Moreover, their money is tied up in bank accounts and, as bne IntelliNews reported, there is a nasty mismatch between banks dollar liabilities and their assets: banks have $280bn in dollar liabilities but only $46bn in cash. With everyone already starting to line up at the door to the CBR for hand-outs getting hold of dollars to make these repayments has become more difficult, but is not impossible.  

Jackson argues that three factors are going into making the risk of defaults rise.  

“First, there could be unintended consequences from sanctions that make it difficult for Russian entities to make debt repayments (although we assume that the exclusion from SWIFT will allow these payments to be made),” says Jackson.  

The EU slapped SWIFT sanctions on Russia at the end of last month and Russia’s two biggest banks, VTB Bank and Sber (formerly known as Sberbank), have been singled out. However, the full list of which banks will be included has not been released and the details of what exemptions will be included to allow for energy payments, transfers of cash back of their families by ordinary people living abroad, and settling debt payments have yet to be released.  

“Second, the sanctions on the central bank and exclusion from SWIFT will hit Russia’s ability to access foreign currency (from reserves or from export revenues) to service debt,” says Jackson.  

European Union's top diplomat Josep Borrell estimated a week ago that the new sanctions on Russia’s reserves will tie up about half its money, leaving the CBR with reduced reserves of some $310bn – the same amount as the corporate external debt. Moreover, about half of Russia’s remaining reserves are in gold ($133bn as of the end of January), which is less liquid than cash holdings.  

On top of this Russia could use the threat of default as a way of retaliating against Western sanctions to inflict losses on foreign lenders.

As bne IntelliNews pointed out in a recent opinion piece, the Kremlin could take the current sanctions as an act of economic war and claim that they constitute a force majeure, so Russia is not obliged to pay. The Kremlin has not made this threat but as Russia’s economy crashes, the sanctions increase and the war in Ukraine lengthens this is a possible scenario.

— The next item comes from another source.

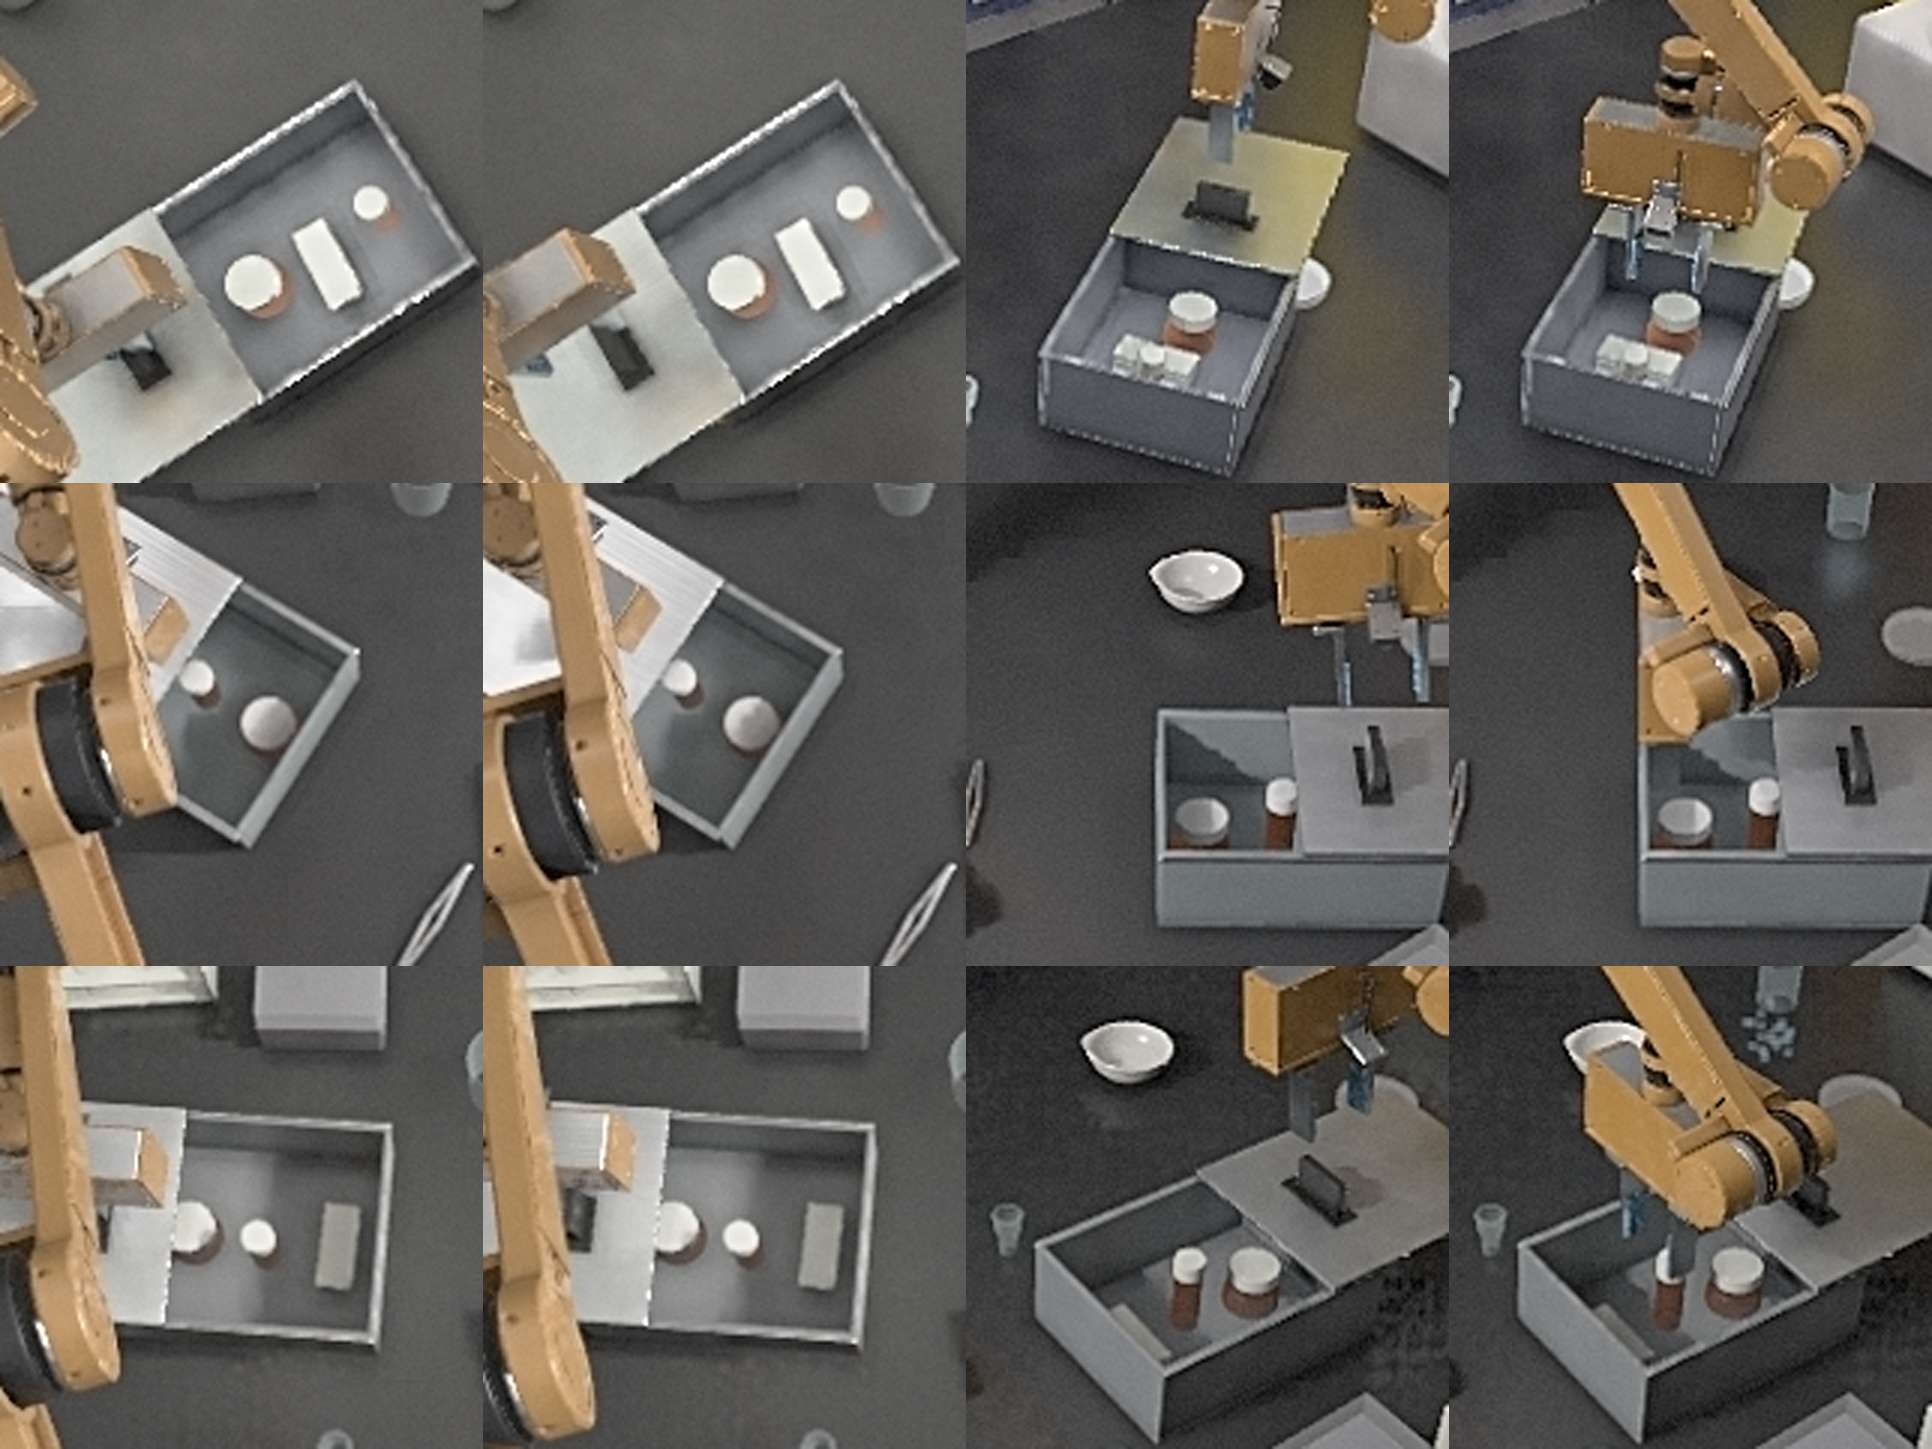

Russian Foreign Minister Sergei Lavrov made it clear that Russia would no longer tolerate sanctions as a tool to be used against the country last February in his new rules of the game speech that marked the start of the Kremlin new more belligerent relationship with Europe.  

Thirdly, it is not inconceivable that the authorities will simply ban foreign debt repayment as a way to preserve what resources it has. The CBR has already this week banned the OFZ coupon payments to their foreign owners as a stopgap measure, but is already tantamount to default.  

“It underscores the point that the authorities are acting with scant regard for foreigners’ holdings of Russian assets,” says Jackson.

There are some mitigating circumstances. About 40% of the corporate debt ($124bn) is actually intercompany debts owed by foreign-based companies to their Russian-based subsidiaries, which are typically rolled over when they become due and so don't need to be repaid.  

Another factor is the biggest corporate debtors are largely in the raw materials business and as the crisis is already contributing to an increase in already high commodity prices these companies are much better placed to meet their obligations on their own.  

“But these are far from normal times. Administrative measures by the Russian government could prevent companies from repaying debts. Russian firms’ access to FX has already been crimped by mandatory conversion orders. And were Western governments to decide to halt energy imports from Russia in a further escalation of sanctions, that would hit corporates’ FX incomes hard, raising default risks,” says Jackson.